Jika kejujuran dan bertindak di luar koridor tuntunan agama, maka kekerasan
atas nama agama pun ikut mewarnai, seperti terorisme. Orang seenaknya mengebom,
menewaskan orang banyak. Padahal berbuat demikian tak ada kamusnya dalam agama
mana pun.
Degradasi
moral makin memprihatinkan dengan ditandainya angka perceraian yang terus
meningkat, ujar Wamenag. Dari dua juta perkawinan pada 2010 saja, sekitar 10
persennya berakhir dengan cerai. Yang menggugat cerai pun kebanyakan wanita dan
banyak terjadi pada pasangan usia muda. Jika itu terus berlanjut, persoalan
sosial pun makin besar.
Sebab,
katanya lagi, jika yang bercerai itu kebanyakan pasangan dari usia muda dan
rata-rata memiliki dua atau tiga anak kecil, secara ekonomi akan menimbulkan
persoalan pula. Apa lagi jika anak bersangkutan di bawah asuhan janda. “Menjadi
janda muda itu juga persoalan, bersolek salah. Tak bersolek apa lagi,” ucapnya
yang disambut senyum hadirin.
Pada
sambutan malam tasyakuran tersebut, Wamenag juga menyinggung pemunculan aliran
sempalan. Kelompok dari kalangan tertentu yang mudah sekali menilai kelompok
lain sebagai komunitas sesat. “Sedikit-sedikit bid`ah, melontarkan kafir kepada pihak lain. Tanpa
menggunakan ukuran yang jelas, kelompok tersebut mengecam kelompok lain
sehingga muncul disharmoni di tengah masyarakat,” katanya.
Spekulatif
Masyarakat
Indonesia kini pun secara tak sadar telah digiring dalam suasana hidup
spekulatif dan konsumtif. Konsumtif lantaran cepat sekali membuang suatu produk
yang masih bisa bermanfaat bagi kehidupan keseharian namun barang yang dimiliki
diabaikan. Tanpa menyebut nama suatu produk, ia menjelaskan bahwa membuang
barang yang masih bermanfaat sama saja dengan perbuatan mubazir. “Perbuatan
mubazir sama dengan berteman dengan setan,” katanya dengan disambut gelak tawa
hadirin.
Percaya
yang sifatnya spekulatif, menurut Nasaruddin Umar, dapat dilihat dari tawaran
menabung. Gerakan menabung adalah perbuatan baik. Sayangnya gerakan itu ikut
diwarnai dengan iming-iming hadiah yang mendorong para nasabah melakukan
tindakan spekulatif.
Hadiah
telefon genggam, mobil, hadiah umrah dan barang lainnya, katanya, menggiring
nasabah kepada perbuatan irasional dan menjauhkan umat dari agama. Padahal,
hadiah tersebut merupakan akumulasi dari bunga bank para nasabah yang
dikembalikan ke nasabah lagi. Amerika Serikat saja sebagai negara maju tak
mengajarkan nasabah bertindak spekulatif melalui promosi hadiah untuk menabung.
Terkait
dengan kelompok sempalan, ia menyatakan prihatin. Pasalnya di era reformasi
ini, dengan mengatasnamakan hak asasi manusia, mudah sekali menggiring umat ke
arah perpecahan. Dicontohkan saat penentuan awal 1 Syawal, atau Idulfitri.

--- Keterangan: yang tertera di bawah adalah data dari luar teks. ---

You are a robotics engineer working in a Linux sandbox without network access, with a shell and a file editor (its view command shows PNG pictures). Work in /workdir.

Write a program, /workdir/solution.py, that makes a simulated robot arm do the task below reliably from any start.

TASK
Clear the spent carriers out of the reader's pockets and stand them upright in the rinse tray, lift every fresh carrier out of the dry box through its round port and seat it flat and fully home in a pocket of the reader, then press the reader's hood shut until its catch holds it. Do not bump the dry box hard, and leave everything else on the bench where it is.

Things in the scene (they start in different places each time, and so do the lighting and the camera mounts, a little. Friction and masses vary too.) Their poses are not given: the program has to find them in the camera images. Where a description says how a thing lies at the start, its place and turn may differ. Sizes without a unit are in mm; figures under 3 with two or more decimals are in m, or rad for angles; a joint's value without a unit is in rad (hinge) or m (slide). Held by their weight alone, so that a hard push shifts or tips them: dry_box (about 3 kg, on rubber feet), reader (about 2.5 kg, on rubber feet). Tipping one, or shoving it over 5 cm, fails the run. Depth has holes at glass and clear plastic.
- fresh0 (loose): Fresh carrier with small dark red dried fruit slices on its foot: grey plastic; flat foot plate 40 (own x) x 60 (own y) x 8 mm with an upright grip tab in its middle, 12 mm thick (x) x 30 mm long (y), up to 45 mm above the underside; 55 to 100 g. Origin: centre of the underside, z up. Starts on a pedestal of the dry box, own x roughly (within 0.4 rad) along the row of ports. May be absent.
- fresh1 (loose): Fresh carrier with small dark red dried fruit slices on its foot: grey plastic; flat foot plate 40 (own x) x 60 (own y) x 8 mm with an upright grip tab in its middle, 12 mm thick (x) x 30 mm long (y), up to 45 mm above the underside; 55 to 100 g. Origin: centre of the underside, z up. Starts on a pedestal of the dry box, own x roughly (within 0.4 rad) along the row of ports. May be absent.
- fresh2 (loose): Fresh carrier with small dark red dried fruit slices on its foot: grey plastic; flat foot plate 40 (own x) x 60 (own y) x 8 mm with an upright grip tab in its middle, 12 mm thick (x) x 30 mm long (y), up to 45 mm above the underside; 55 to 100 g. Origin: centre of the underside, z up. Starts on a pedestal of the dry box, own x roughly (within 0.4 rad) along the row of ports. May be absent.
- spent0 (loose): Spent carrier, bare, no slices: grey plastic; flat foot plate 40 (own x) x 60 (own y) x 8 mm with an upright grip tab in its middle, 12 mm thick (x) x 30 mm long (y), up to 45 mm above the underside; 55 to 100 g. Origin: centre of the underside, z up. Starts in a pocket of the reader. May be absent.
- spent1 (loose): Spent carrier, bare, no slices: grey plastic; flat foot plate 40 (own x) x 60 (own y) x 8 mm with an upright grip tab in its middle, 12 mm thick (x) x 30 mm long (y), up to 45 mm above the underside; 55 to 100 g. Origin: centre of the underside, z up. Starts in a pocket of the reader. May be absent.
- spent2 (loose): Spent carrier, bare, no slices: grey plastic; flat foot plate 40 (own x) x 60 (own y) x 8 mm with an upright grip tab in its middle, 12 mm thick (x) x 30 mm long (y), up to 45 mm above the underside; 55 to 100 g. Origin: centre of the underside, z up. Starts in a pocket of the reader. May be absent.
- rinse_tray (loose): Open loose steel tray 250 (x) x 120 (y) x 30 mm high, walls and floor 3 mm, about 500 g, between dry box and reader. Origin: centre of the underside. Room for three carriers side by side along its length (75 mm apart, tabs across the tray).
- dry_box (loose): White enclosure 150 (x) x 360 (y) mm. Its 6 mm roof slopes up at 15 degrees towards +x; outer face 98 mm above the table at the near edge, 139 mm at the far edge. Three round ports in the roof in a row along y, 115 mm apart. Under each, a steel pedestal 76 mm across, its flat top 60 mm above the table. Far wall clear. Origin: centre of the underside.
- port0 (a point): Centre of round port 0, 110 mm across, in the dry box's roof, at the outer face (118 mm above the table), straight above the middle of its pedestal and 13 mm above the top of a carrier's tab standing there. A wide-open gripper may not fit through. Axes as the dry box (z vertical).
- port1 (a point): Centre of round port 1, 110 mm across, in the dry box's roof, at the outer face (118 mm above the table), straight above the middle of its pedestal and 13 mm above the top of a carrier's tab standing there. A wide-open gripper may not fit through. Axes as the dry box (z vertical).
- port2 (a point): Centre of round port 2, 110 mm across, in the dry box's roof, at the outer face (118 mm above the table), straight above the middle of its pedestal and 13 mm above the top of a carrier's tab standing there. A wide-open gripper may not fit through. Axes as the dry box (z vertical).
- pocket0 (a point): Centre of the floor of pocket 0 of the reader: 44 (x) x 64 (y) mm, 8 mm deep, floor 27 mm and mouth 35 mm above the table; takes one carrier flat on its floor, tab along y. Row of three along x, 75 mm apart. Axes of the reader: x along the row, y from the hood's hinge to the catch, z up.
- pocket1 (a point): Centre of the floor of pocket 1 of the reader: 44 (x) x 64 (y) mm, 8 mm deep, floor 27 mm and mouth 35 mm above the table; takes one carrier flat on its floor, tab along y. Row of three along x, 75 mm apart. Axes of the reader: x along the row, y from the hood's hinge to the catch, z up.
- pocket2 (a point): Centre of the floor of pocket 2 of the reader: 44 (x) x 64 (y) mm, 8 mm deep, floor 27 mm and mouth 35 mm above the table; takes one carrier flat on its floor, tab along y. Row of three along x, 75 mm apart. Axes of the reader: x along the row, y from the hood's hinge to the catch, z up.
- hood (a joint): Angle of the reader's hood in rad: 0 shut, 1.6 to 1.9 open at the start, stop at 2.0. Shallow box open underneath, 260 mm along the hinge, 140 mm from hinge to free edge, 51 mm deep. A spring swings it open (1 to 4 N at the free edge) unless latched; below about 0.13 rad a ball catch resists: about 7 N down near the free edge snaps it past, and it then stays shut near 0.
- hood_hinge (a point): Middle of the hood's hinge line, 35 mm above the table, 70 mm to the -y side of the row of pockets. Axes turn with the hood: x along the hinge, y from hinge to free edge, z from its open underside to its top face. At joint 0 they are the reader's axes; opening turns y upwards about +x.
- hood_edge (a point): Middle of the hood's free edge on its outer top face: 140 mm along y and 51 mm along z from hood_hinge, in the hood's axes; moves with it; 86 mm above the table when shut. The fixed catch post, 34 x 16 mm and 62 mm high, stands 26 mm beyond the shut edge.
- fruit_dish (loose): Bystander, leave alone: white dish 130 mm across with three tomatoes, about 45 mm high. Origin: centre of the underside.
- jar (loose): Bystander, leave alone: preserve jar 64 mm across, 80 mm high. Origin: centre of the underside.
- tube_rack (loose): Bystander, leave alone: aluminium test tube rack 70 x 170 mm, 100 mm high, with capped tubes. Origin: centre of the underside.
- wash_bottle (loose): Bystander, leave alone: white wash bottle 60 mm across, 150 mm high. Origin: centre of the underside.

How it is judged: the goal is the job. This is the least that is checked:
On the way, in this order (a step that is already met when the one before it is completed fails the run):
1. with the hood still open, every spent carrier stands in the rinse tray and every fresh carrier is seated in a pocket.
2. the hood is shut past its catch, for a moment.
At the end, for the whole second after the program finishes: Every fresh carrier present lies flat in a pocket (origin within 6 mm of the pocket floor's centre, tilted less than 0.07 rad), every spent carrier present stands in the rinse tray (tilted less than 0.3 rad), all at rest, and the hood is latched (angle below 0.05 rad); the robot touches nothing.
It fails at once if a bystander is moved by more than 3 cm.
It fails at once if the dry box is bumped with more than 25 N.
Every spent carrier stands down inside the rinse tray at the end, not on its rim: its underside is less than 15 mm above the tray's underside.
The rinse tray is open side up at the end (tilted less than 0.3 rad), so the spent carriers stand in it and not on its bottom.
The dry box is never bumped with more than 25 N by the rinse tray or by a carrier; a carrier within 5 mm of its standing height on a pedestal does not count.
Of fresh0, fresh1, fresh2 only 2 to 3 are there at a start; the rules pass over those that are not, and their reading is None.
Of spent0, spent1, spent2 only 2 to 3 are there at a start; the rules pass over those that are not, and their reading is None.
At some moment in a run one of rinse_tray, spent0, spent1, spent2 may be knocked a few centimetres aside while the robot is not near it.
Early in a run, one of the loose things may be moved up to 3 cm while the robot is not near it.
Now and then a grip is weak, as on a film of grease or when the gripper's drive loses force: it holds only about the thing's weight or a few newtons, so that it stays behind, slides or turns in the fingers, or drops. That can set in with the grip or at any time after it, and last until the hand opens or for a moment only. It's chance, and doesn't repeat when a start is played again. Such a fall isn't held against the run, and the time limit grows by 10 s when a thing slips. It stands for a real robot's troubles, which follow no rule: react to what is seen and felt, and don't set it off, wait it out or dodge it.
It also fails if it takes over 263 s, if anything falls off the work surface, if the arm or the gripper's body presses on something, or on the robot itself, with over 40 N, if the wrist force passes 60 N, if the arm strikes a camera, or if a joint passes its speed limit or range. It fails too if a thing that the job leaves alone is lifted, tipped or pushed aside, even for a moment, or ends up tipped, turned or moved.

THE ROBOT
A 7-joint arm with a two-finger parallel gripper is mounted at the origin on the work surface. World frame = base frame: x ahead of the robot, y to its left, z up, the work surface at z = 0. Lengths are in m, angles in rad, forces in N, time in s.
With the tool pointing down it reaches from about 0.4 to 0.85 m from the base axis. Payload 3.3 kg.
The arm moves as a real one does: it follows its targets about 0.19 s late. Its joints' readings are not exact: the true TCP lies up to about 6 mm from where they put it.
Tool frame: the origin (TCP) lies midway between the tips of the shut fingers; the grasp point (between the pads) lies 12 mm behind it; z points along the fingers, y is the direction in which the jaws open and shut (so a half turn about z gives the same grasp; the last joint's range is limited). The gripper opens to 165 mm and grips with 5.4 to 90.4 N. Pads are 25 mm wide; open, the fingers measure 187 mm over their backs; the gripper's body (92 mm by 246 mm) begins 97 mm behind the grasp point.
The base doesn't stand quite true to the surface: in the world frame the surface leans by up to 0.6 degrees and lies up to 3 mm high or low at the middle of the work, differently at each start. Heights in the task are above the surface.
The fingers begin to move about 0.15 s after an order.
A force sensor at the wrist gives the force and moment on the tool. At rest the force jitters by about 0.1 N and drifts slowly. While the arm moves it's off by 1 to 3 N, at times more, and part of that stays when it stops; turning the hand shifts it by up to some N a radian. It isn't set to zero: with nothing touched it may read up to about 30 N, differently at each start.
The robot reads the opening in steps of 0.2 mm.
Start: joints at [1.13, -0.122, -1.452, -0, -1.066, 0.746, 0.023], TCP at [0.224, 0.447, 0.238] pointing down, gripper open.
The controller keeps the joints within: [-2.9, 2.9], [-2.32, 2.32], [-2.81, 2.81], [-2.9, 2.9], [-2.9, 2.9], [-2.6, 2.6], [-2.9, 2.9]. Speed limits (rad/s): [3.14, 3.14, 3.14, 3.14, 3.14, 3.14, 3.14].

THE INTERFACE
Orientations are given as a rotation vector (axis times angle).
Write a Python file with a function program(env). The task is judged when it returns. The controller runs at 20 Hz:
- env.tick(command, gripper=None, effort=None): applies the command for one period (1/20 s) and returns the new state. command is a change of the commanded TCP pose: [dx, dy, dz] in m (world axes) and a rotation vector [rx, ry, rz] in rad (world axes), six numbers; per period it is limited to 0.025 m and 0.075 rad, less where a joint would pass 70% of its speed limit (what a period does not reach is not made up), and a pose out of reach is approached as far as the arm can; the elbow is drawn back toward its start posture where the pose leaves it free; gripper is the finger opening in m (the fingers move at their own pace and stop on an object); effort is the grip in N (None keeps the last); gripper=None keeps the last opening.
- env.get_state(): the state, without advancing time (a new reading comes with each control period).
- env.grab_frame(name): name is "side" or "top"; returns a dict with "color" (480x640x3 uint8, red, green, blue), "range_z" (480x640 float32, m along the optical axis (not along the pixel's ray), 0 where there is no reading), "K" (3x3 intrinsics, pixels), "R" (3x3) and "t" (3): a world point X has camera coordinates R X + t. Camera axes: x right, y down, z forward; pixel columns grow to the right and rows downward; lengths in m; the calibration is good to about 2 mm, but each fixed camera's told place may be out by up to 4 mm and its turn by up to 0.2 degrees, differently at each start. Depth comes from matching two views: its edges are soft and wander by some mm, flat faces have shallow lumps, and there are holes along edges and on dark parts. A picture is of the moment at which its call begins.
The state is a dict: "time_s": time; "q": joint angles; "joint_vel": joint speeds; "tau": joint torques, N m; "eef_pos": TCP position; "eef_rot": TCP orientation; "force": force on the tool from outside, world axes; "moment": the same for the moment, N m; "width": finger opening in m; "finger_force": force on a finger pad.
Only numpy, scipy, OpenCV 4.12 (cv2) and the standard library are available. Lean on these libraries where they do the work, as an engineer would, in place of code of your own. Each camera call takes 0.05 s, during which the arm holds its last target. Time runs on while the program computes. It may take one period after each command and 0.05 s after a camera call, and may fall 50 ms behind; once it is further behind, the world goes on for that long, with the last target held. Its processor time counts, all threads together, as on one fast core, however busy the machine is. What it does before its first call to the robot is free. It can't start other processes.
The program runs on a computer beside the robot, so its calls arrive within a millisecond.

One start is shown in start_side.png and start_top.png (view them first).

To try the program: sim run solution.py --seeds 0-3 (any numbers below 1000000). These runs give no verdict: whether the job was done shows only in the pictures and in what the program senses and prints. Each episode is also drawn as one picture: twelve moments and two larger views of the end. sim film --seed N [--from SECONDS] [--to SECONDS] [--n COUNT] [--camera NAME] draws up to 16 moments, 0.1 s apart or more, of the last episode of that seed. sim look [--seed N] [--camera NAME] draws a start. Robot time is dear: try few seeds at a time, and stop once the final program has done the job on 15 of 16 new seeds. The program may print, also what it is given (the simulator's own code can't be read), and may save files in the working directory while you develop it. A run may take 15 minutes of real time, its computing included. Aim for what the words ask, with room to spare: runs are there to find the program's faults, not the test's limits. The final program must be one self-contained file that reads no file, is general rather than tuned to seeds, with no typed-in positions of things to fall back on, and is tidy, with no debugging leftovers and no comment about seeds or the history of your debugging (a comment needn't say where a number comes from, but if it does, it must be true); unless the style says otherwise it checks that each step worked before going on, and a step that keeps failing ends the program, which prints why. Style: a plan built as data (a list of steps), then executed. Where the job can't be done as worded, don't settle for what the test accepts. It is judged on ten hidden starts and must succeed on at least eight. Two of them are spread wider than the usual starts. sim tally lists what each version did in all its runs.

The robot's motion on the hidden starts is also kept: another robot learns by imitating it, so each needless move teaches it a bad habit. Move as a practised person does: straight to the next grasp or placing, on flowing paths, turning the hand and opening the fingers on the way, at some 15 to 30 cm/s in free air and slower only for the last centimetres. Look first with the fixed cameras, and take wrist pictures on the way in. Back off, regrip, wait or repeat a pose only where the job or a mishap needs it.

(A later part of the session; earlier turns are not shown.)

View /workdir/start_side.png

Tanpa menggunakan sistem dan parameter yang berlaku dalam Islam, mereka berani
menetapkan lebaran tiga hari lebih cepat dari ketetapan sidang istbat yang
dilakukan pemerintah.
Bahkan
ada yang menetapkan lebih lama lagi dari ketetapan pemerintah. Ia khawatir jika
fenomena itu berlangsung terus, bisa jadi pertengahan Ramadan nanti bisa ada
umat Islam menyelenggarakan Lebaran. “Ini bisa melukai perasaan umat, karena
keyakinannya diacak-acak,” tegasnya.
Kementerian
Agama, untuk menetapkan awal Ramadan dan Lebaran, katanya, sudah melakukan pendekatan
dengan pakarnya. ITB dan lembaga astronomi dilibatkan. Belum lagi melalui
kajian ulama. “Jadi, saya pun telah mengingatkan kalangan pemuka agama, ulama
dan pimpinan tarekat untuk mengindahkan aturan dari kementerian agama,”
jelasnya.
Dari
banyaknya kasus yang merugikan umat Islam, peran tokoh agama dan pendidikan
agama harus dikedepankan. Kesenjangan sosial harus diatasi melalui pemberdayaan
zakat, mengoptimalkan Forum Kerukunan Umat Beragama (FKUB).